Lot Escapes Destruction

Gen 19:17 - 28

Gen 19:17 – 28

How do I know that the street corner prophet anticipating the soon destruction of everything I’ve known my entire life shouldn’t be taken seriously?

And yet I don’t.

I was made to love.  You were made to love.  Fearlessly.

Everything else will work itself out.

October 1, 2016

Angels Save Lot from the Rabble

Gen 19:6 - 16

Gen 19:6 – 16

What was it like to be a Sodomite? What did this rabble of men want from strangers – mere passersby? Could it only be a matter of perversion? And if this is the way of Sodom, what is Lot doing there?   It’s really hard to relate to this – is the caricature in my mind or actually in the Word?
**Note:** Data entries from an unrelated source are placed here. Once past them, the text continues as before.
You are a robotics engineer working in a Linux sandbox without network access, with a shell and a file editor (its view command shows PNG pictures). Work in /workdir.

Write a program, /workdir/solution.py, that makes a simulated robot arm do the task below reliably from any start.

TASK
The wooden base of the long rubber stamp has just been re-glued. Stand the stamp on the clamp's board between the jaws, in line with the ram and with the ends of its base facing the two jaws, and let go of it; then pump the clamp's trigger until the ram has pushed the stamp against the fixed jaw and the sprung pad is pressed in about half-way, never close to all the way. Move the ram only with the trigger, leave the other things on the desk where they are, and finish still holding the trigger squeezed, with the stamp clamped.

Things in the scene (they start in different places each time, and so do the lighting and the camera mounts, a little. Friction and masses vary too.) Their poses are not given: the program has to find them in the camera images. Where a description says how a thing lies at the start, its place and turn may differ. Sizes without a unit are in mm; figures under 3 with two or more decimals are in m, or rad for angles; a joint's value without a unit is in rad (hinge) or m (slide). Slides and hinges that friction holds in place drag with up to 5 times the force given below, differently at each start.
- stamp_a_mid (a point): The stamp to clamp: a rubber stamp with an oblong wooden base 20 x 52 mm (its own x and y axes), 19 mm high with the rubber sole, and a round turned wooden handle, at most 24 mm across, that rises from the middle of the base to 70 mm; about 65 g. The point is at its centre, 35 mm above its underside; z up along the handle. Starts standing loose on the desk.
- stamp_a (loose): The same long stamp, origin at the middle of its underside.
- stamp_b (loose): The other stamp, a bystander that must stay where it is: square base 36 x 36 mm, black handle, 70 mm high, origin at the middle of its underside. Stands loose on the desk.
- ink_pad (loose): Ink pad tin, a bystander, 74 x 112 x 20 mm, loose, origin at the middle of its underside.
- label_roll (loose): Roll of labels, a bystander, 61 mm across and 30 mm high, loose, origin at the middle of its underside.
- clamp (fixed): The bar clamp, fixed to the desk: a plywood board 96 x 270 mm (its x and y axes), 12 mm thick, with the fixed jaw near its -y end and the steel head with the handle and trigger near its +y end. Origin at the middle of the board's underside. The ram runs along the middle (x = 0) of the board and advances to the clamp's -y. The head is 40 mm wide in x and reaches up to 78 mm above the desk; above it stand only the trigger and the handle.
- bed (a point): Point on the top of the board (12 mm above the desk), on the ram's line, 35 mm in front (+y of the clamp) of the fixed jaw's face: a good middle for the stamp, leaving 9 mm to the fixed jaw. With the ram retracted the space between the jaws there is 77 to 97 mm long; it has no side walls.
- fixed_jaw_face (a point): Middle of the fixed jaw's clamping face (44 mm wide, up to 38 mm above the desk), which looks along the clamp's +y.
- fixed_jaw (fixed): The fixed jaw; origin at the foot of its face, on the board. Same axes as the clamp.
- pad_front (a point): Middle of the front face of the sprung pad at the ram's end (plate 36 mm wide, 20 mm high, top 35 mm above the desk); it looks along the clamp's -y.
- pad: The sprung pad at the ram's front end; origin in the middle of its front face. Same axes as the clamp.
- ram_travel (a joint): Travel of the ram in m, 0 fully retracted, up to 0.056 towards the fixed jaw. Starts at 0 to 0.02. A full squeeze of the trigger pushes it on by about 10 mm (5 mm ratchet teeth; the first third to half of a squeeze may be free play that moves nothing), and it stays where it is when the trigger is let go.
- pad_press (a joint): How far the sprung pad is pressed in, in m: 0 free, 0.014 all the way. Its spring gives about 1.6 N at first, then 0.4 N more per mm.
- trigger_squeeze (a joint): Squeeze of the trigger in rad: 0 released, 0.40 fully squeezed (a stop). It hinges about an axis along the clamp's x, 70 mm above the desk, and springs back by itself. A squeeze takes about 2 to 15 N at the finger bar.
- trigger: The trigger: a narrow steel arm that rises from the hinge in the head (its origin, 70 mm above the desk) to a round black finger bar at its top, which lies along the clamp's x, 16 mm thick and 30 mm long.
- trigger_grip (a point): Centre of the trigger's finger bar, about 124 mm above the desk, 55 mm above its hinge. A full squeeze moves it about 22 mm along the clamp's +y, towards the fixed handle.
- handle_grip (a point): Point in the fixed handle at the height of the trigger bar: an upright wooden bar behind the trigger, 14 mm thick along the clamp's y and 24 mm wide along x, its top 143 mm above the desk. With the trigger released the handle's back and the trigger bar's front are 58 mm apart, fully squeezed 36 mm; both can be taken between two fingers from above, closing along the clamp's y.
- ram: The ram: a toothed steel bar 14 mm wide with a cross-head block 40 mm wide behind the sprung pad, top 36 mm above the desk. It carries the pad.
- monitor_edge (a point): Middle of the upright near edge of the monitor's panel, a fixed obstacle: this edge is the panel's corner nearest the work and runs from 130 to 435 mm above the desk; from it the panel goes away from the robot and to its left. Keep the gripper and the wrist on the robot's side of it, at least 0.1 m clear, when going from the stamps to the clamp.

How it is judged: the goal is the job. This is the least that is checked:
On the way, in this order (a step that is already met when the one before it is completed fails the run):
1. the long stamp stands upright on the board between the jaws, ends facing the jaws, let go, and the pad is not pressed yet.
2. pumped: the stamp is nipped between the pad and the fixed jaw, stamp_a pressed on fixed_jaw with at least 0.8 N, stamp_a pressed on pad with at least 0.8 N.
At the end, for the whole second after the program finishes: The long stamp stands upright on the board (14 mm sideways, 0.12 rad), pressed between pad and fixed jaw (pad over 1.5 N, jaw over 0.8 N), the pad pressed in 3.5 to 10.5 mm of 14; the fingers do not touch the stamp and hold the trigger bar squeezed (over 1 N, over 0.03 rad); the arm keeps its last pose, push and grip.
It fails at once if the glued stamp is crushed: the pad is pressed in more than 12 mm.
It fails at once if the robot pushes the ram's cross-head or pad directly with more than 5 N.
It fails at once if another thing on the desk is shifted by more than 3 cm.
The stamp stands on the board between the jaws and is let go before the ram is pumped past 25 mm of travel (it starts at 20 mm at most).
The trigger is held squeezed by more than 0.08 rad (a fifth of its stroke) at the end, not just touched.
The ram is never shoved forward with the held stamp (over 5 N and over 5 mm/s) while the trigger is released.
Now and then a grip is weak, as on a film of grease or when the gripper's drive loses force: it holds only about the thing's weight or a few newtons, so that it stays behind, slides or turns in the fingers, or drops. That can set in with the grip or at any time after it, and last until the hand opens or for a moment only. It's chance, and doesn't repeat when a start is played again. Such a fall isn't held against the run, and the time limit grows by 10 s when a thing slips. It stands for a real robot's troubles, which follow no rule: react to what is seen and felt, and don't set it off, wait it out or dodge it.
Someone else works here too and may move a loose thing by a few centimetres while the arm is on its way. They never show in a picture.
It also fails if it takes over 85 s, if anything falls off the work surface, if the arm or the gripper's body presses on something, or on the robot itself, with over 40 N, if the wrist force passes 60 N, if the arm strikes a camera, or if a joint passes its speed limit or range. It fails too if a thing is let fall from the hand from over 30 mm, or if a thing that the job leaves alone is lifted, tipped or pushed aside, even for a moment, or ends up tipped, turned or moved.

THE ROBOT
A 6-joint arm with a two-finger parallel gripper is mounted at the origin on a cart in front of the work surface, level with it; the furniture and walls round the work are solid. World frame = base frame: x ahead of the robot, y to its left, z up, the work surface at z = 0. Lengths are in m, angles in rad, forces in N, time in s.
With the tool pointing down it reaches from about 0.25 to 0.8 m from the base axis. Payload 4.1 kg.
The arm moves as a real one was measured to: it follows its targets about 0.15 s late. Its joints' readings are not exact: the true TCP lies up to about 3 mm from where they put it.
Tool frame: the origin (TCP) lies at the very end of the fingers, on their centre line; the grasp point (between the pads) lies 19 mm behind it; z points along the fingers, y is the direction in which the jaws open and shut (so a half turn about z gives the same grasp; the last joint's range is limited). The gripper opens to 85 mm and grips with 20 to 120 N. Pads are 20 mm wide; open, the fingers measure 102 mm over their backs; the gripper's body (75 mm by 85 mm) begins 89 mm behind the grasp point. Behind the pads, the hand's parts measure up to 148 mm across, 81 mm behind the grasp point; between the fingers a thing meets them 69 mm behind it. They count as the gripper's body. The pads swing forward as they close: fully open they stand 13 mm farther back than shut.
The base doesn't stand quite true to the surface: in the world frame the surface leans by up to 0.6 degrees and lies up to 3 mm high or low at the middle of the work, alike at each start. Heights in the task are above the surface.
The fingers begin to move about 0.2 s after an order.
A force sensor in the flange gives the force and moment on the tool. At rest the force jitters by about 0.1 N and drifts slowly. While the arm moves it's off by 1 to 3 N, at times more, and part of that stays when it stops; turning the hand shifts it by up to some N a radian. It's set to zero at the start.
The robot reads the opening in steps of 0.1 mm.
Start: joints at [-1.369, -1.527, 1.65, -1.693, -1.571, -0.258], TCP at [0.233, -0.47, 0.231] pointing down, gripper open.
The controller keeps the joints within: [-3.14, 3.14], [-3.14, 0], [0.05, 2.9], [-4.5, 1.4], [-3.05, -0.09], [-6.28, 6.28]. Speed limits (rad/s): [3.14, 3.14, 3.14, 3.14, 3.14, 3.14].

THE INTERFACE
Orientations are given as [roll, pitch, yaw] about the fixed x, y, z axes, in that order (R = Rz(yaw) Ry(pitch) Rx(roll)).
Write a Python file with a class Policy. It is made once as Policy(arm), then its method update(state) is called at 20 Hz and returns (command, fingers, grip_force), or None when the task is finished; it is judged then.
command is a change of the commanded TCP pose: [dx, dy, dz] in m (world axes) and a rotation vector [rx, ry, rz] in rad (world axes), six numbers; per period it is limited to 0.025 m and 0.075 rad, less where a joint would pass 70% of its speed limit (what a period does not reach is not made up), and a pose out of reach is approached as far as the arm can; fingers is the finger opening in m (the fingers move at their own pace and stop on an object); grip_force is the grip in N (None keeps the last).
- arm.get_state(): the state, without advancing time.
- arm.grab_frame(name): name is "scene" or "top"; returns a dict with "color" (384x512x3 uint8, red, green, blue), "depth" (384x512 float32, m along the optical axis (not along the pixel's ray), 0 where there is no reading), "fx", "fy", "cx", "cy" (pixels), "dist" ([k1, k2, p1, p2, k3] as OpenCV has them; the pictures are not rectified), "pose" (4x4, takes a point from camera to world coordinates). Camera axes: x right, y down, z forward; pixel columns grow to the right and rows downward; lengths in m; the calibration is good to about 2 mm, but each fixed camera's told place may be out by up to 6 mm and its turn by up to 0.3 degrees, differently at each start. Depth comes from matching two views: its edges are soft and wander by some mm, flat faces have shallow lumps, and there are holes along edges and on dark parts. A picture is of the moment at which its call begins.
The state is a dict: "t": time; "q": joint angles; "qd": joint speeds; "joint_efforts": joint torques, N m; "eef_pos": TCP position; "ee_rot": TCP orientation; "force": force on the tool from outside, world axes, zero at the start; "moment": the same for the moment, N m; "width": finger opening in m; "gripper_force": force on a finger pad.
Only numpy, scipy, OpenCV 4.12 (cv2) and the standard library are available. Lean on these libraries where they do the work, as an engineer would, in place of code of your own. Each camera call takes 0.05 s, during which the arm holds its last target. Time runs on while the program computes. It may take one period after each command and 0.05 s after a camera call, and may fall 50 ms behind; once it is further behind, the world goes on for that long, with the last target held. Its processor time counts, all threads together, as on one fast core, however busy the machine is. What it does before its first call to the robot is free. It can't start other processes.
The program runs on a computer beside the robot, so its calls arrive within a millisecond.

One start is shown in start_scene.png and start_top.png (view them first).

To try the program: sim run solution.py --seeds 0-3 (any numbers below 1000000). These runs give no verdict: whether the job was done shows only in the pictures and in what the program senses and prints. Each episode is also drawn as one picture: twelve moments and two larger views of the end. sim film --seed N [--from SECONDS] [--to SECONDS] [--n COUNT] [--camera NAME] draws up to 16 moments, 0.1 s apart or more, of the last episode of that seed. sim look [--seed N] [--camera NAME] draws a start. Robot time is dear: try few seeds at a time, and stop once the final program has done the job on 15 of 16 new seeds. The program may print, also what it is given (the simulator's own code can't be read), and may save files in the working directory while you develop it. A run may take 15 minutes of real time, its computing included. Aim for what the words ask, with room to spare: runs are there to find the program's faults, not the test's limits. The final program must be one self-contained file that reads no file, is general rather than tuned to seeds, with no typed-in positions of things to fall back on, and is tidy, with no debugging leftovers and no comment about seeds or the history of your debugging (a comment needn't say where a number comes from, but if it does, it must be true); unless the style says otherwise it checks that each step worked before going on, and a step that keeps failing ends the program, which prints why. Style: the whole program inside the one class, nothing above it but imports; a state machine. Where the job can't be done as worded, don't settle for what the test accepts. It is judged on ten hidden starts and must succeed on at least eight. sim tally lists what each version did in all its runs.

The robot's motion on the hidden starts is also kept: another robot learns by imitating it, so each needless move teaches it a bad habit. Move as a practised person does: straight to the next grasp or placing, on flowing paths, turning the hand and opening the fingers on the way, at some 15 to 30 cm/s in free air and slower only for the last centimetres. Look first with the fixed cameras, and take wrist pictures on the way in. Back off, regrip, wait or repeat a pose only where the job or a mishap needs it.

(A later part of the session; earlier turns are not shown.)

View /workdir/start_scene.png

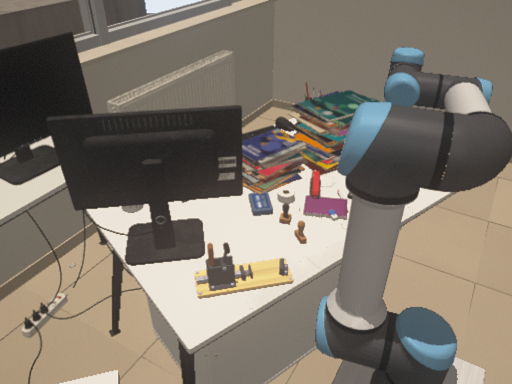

Fear and desire are so closely related that they sometimes seem interwoven to me. Hate and objectification are unfriendly familiar but somehow curiously like desire and lust.

Hospitality is the stuff of community. Surrounding the stranger with a hope.

The juxtaposition of inhospitable and welcoming – using and loving – hating and saving makes stark the good from the evil. Though I haven’t done “that”, I have shown myself inhospitable, a user of people, a hater. So even Lot, whom I’ve always been more inclined to disdain than to revere, has something to teach me.

Perhaps I’ll share my table tonight with a stranger.

Lord give me freedom.

September 30, 2016

Lot Entertains Angels

Gen 18:31 - 19:5

Gen 18:31 – 19:5

The angels mean to find out what these Sodomites are all about – if the report of them is true.  Sleeping in the town square without protection should do the job.

I wonder how angels would fare in my town.  There is blood even on my street corner.  I have a sad suspicion it might not be better for angelic visitors today.

In protecting angels, Lot made his family candidates for salvation.

Vulnerability – it didn’t come without a cost.